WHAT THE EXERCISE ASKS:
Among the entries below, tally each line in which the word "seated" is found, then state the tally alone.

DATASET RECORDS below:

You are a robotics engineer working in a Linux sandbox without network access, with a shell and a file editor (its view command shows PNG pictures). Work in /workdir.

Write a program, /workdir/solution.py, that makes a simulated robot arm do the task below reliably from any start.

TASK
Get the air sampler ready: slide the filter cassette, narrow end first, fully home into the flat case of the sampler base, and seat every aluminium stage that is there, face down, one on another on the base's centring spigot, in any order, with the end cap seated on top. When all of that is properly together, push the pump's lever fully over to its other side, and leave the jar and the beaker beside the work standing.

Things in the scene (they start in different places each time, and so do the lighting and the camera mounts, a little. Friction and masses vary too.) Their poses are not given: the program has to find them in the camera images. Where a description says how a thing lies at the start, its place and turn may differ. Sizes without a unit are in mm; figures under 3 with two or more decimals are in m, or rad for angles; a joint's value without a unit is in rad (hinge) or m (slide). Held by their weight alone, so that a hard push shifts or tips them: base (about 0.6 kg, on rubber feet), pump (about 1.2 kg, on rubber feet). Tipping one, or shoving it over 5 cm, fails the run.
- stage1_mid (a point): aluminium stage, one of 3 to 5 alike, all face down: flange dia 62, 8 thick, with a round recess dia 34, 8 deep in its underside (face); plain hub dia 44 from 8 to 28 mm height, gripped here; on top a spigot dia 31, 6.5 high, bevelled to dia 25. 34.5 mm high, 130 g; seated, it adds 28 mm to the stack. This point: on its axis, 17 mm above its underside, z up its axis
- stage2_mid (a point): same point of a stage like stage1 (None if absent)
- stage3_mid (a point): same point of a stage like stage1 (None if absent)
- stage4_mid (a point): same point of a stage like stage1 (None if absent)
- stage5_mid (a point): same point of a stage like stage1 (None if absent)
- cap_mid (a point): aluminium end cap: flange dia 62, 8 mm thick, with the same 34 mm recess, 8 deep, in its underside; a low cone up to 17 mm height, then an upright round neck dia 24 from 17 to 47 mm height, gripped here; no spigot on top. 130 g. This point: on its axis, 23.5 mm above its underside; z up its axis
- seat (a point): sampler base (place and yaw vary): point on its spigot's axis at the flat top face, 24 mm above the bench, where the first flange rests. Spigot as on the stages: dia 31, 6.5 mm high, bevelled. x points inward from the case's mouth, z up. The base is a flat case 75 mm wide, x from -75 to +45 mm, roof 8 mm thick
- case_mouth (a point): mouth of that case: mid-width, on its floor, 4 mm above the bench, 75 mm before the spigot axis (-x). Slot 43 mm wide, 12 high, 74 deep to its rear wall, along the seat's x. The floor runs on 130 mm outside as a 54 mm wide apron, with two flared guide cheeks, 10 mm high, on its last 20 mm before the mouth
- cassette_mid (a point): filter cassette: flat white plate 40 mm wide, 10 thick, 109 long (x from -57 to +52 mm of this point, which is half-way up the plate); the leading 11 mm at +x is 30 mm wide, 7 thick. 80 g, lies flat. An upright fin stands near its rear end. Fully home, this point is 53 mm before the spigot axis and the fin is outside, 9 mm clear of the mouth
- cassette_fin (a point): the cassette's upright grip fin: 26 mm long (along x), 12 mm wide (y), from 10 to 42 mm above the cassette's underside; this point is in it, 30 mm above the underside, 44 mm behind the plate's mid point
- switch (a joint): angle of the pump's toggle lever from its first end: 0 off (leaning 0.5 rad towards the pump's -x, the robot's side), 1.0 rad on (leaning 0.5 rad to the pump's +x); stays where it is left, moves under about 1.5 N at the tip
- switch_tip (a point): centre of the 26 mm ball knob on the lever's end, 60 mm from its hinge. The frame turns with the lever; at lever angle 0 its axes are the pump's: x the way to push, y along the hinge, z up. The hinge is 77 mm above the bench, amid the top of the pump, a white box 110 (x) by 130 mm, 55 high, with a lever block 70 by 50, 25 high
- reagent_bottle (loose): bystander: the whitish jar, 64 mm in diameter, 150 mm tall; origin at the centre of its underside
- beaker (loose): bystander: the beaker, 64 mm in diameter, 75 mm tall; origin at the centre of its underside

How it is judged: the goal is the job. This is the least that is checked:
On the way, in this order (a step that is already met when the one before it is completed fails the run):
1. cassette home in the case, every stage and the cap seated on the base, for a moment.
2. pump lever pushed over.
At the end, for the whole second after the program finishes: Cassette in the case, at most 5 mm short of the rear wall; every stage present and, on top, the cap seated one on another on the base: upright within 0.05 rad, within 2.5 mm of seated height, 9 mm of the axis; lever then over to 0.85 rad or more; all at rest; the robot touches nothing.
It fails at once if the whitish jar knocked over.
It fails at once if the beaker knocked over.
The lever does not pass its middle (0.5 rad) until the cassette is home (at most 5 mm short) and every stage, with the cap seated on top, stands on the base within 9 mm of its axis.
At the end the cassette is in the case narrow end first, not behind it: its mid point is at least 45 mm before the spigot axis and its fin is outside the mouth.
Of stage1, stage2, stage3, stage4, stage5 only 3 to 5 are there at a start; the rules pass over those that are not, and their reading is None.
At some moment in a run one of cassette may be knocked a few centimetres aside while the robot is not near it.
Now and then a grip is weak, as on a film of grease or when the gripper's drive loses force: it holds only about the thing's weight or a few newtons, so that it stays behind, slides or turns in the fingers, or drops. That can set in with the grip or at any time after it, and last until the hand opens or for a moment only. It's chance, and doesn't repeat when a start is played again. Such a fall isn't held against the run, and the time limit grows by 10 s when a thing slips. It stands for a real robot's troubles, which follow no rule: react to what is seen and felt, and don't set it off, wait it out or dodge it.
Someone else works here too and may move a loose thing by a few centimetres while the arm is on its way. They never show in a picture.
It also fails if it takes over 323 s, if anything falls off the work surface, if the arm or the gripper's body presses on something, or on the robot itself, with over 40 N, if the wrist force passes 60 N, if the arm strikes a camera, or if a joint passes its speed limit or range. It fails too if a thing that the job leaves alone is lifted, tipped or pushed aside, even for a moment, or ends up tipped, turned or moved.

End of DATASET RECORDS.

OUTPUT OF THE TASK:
5